The leading newspapers in the world take pride in tagging themselves as papers of record.

It means something. Primarily, it means that you can trust their word. But getting to that point is a process.

First, such newspapers have a record they rely on. It means that for years they have published stories that were proved to be true. Every story, however, starts with verification. 

The reporter has to be absolutely sure of the story before penning it. Then the sub-editor desks will check and re-check to be convinced that the event took place as reported. 

The quality control editors would pour through the copy to be doubly sure that what they publish could go on record.

The editors of old had a phrase that constantly played in the mind of a journalist: “Whenever in doubt, leave it out”. 

It is this near guarantee that the stories published in the newspapers of record can withstand the test of verification –  that the story can check out in every respect – that build confidence of readers enabling them to rely on the newspaper.

In the world now inundated by social media where every little gossip goes, keen consumers of media want to know that there is one place, where they can turn to and find authentic stories, separate from the electronic superhighway gossip.

Some of the Kenyan newspapers have been simply confounding this week. This could be turning the public away from the media.

Last Saturday a leading daily carried a story that the former Prime Minister, Raila Odinga, had reconciled with his erstwhile Nasa running mate; Kalonzo Musyoka. 

The Nasa partners had been feuding, each accusing the other of misdeeds. The  Raila side had accused his four partners – Kalonzo, Musalia Mudavadi, Moses Wetangula and Isaac Ruto of Chama cha Mashinani; who has since reconciled with the Deputy President Willam Ruto, of betrayal. 

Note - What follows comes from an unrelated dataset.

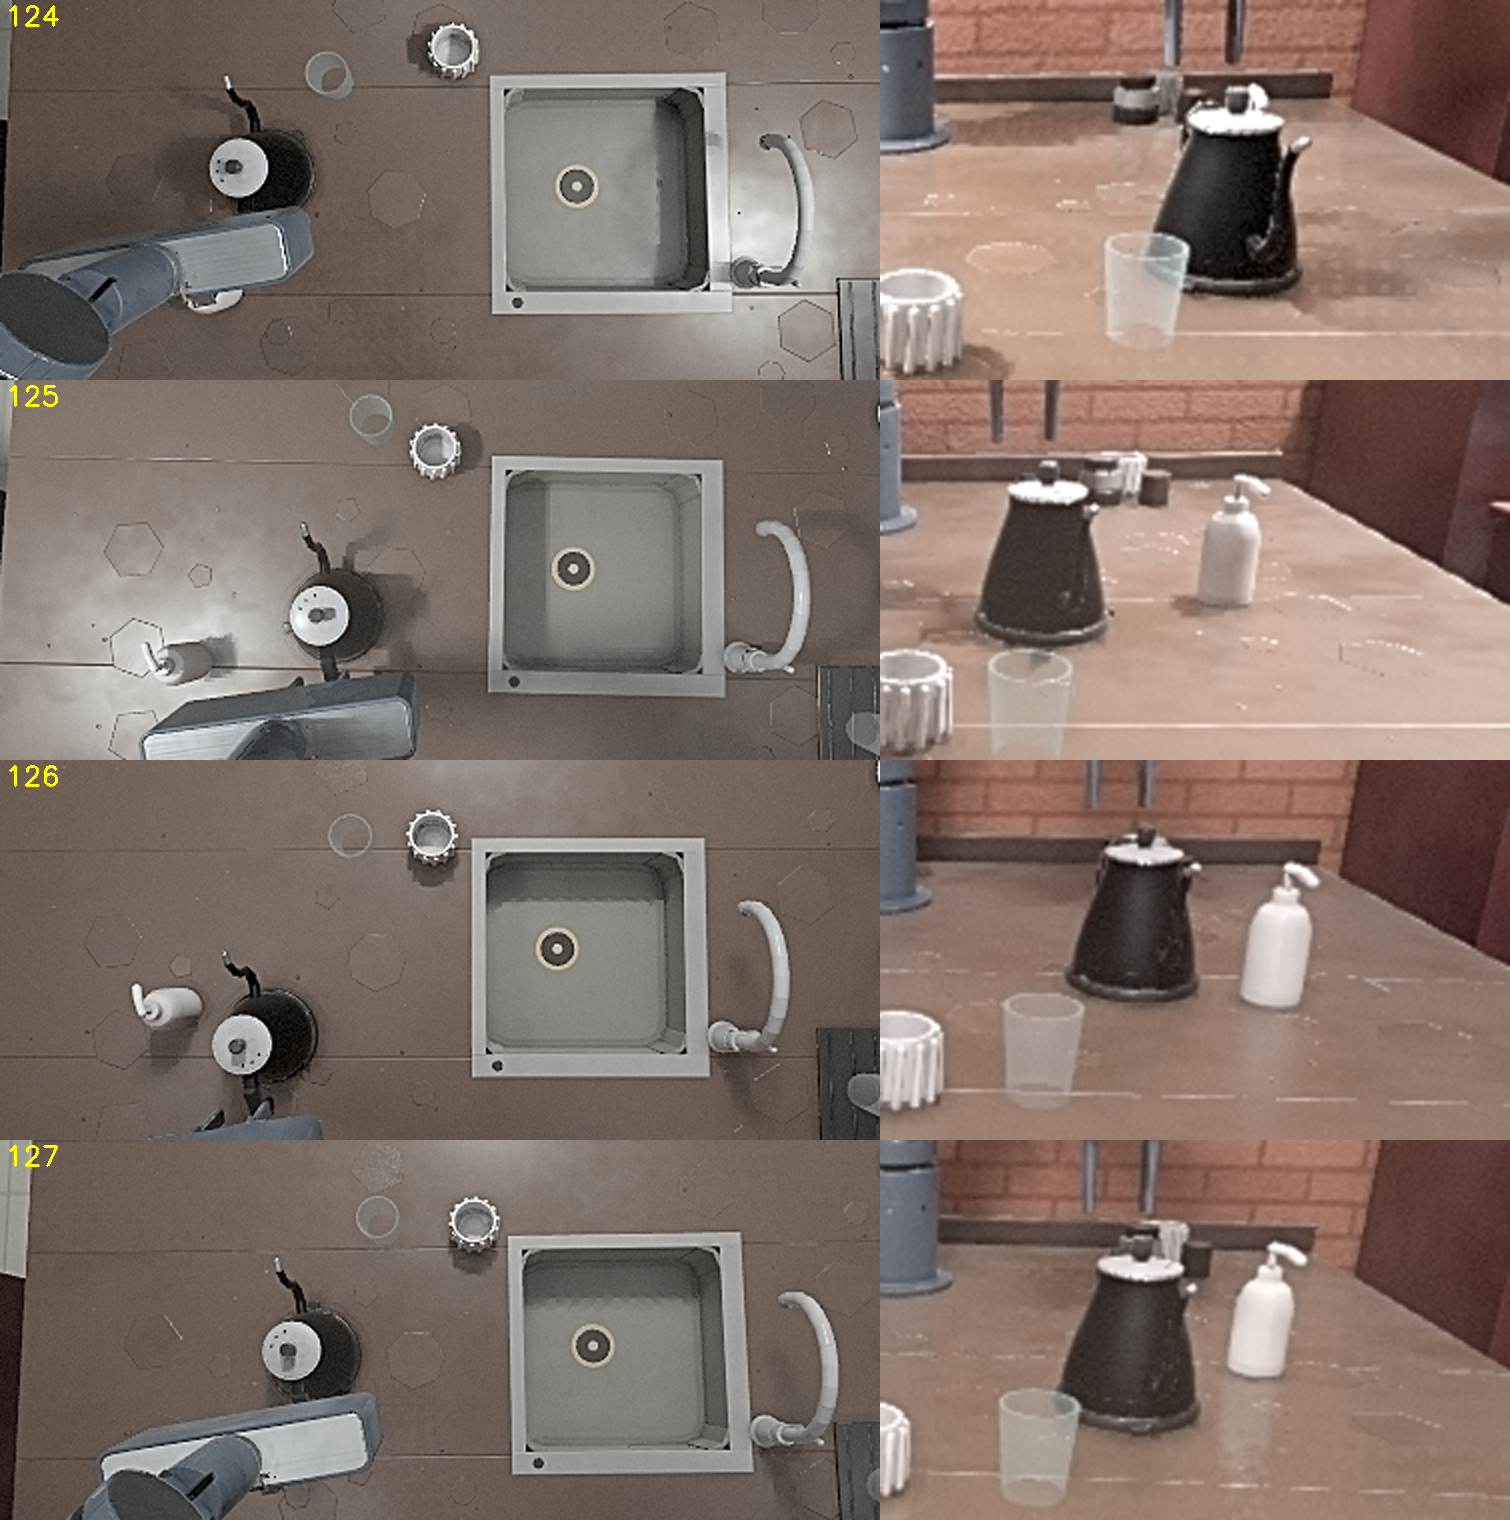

The accusation is traced back to 2018 when Raila attended a ceremony at Uhuru Park to swear himself in as the People’s President, but his four partners were a no show.

The partners, on the other hand, accused Raila of betrayal. Their complain has been that Raila’s ODM party, had received money from the Exchequer as part of the Nasa coalition and denied them their fair share. 

Consequently, the four, but particularly Mudavadi and Kalonzo, have been loudly pronouncing the death of Nasa. 

Raila has been seeking to salvage the Nasa outfit; the genesis of newspaper reporting that Raila was keeping Kalonzo in his political corner.

But four days later, the same newspaper reported that Kalonzo had initiated the process of matching his troops out of Nasa. 

This was the exact opposite of the earlier story. It was told simply as a matter of fact as the earlier on,  and the newspaper did not feel any obligation to explain to its readers the change of position.

It was a betrayal of readers. But that was not the only story. On the same day that the paper had pronounced that Raila had persuaded Kalonzo to stick with him in the coalition, it published yet another story that the courts had given a nod to the government to postpone the elections next year. 

The truth was more complicated than that, but the newspaper carried the story anyway and left the chips to fall wherever they may.

How can readers trust the media when the stories media carry cannot be trusted? 

Kenyan media must go back to the drawing board and decide which ones among them are going to be newspapers or media of record; that they will ensure that their facts are checked and then  re-checked, and put the paper to bed, only when they were sure of the story. 

It is easy to lose credibility and Kenyan newspapers are working hard to do just that.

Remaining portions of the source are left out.